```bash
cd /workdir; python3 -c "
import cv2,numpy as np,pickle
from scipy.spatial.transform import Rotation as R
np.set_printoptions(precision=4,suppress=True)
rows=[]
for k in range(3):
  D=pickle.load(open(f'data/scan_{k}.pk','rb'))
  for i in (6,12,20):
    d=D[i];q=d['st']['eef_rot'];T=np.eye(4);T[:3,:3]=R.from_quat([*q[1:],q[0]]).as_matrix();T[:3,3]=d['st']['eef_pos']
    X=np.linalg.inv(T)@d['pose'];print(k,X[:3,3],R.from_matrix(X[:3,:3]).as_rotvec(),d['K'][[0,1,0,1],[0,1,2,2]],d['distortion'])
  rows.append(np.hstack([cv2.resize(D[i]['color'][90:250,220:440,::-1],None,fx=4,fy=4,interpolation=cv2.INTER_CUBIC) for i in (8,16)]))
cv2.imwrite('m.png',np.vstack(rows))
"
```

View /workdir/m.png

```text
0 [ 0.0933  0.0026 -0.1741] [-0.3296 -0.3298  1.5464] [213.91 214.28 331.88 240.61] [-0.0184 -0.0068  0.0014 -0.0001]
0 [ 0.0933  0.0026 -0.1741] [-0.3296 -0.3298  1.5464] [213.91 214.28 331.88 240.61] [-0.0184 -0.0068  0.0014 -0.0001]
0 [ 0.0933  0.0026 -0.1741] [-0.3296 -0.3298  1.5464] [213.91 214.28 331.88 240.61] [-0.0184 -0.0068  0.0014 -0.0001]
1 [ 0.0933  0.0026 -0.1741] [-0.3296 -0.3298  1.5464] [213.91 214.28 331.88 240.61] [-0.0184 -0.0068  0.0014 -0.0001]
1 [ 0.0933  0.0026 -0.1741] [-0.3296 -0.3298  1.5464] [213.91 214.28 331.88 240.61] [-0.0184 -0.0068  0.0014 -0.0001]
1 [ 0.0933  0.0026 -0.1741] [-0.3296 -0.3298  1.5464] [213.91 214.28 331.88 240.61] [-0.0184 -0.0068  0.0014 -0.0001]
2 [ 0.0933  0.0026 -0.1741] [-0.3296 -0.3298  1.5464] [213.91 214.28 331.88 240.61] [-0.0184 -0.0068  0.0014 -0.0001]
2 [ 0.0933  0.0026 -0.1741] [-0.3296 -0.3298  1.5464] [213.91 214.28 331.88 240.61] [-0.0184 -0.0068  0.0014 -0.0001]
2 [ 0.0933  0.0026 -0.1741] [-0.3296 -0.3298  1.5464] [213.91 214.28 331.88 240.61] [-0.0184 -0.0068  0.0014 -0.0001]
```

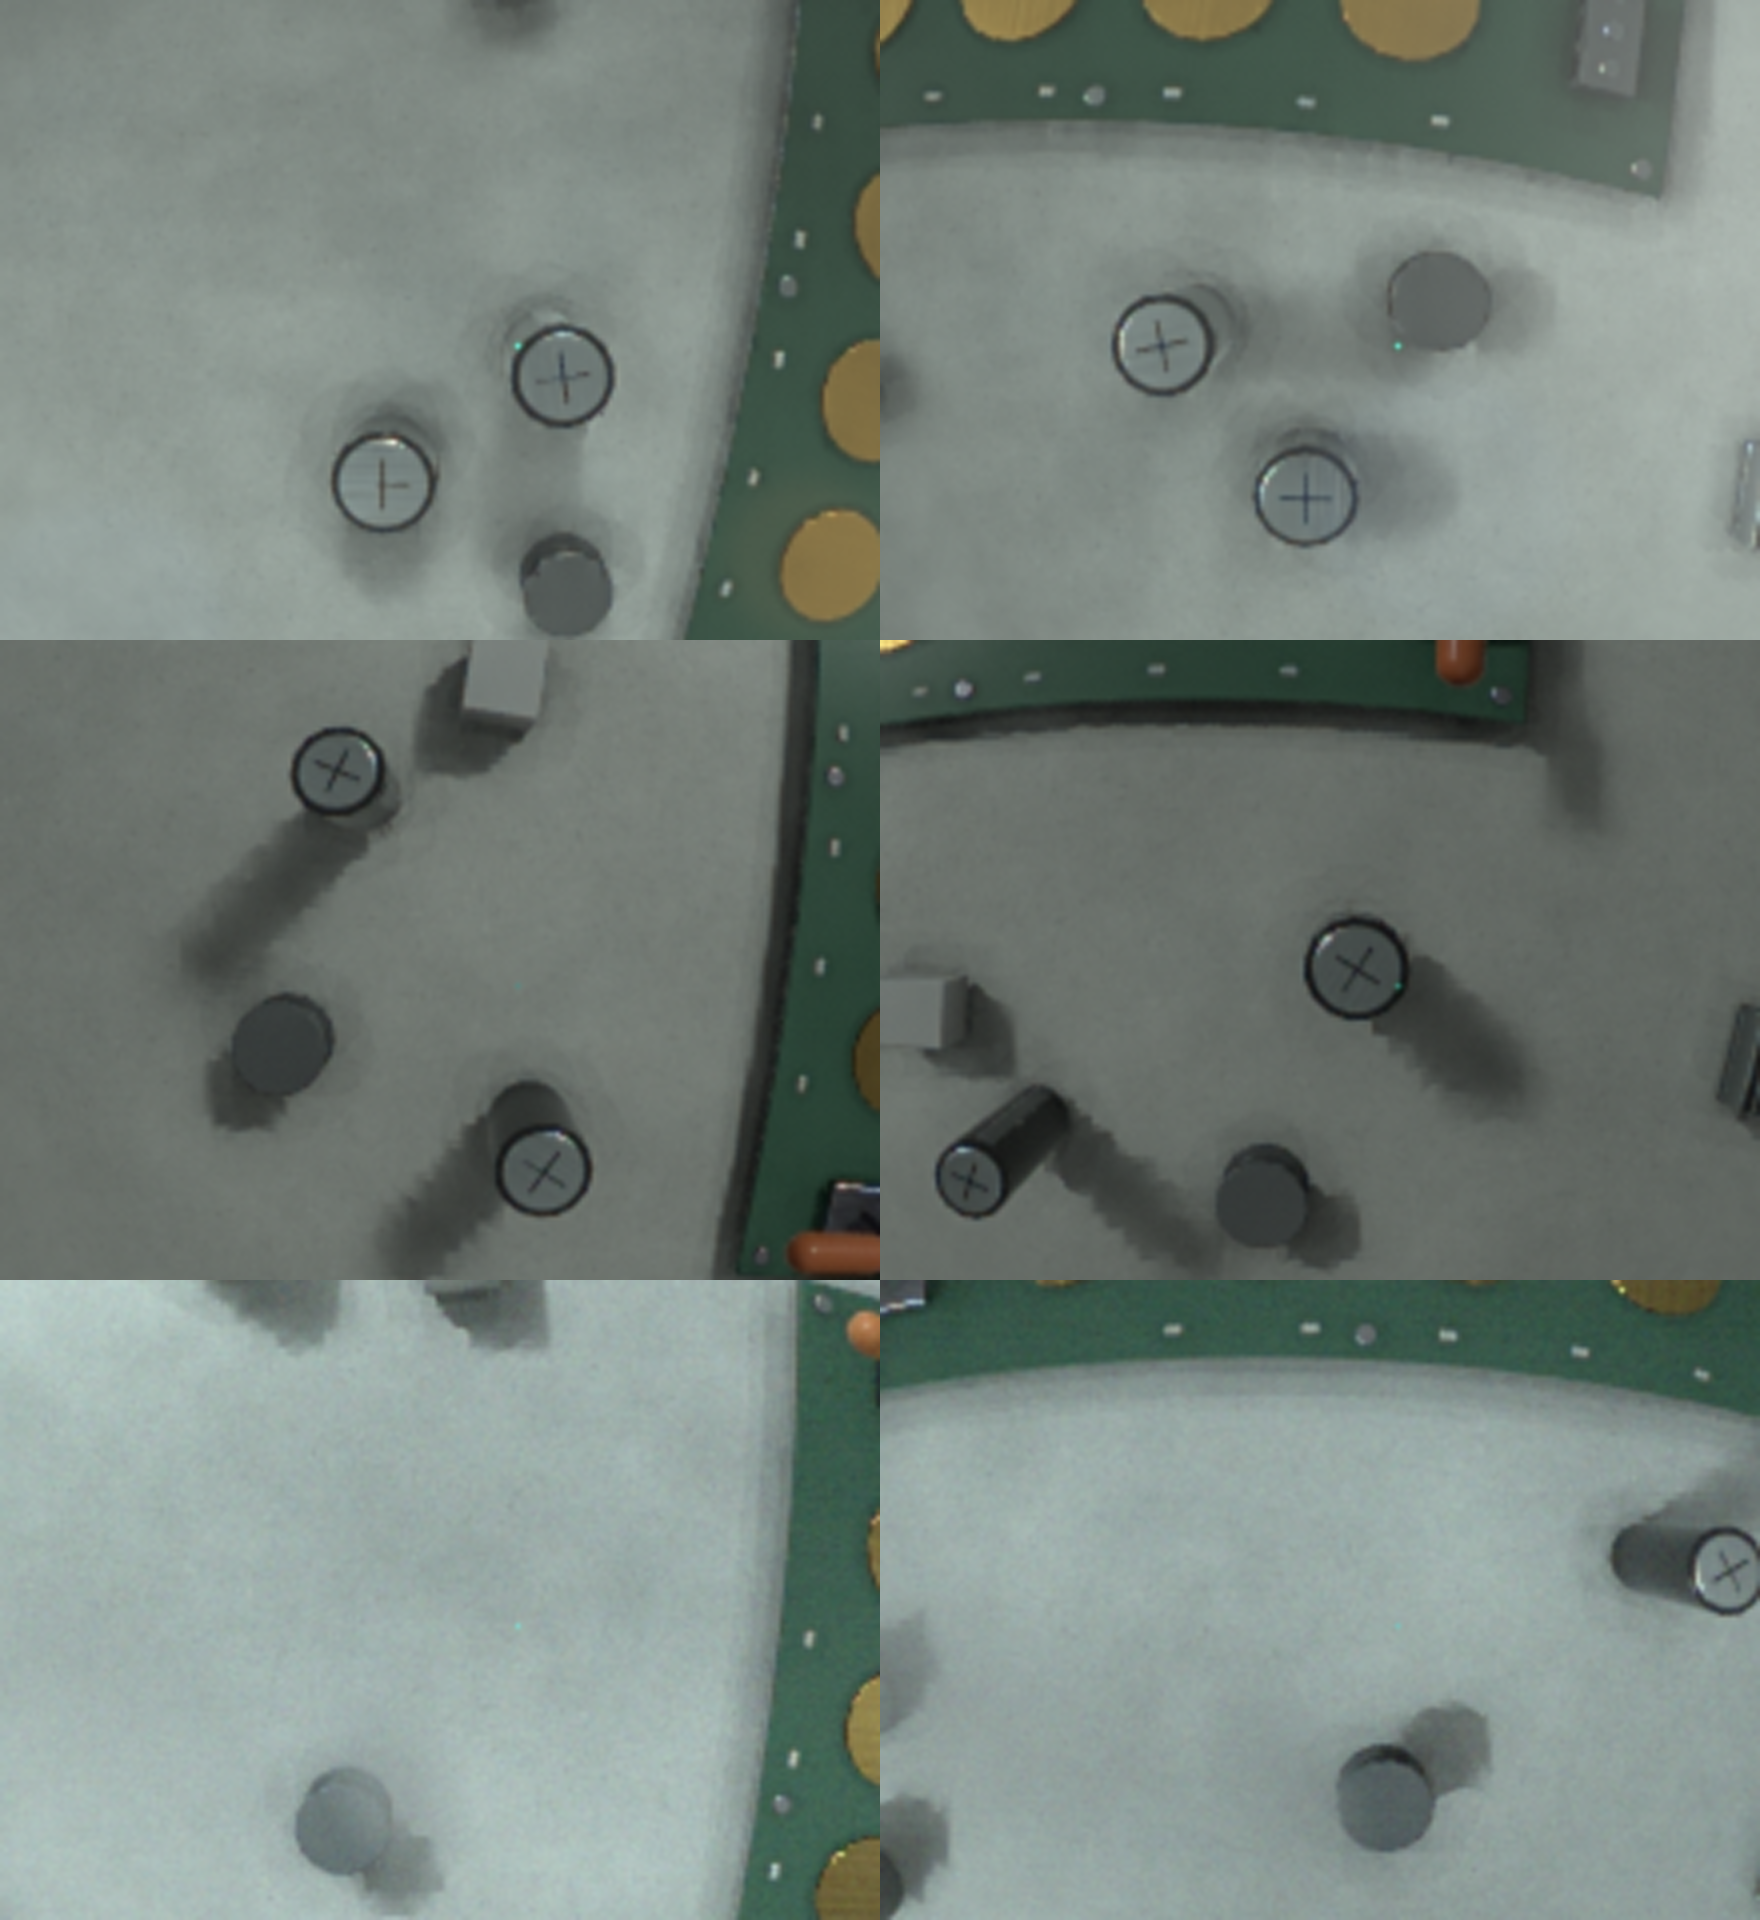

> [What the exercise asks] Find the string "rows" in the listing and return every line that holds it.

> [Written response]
rows=[]
  rows.append(np.hstack([cv2.resize(D[i]['color'][90:250,220:440,::-1],None,fx=4,fy=4,interpolation=cv2.INTER_CUBIC) for i in (8,16)]))
cv2.imwrite('m.png',np.vstack(rows))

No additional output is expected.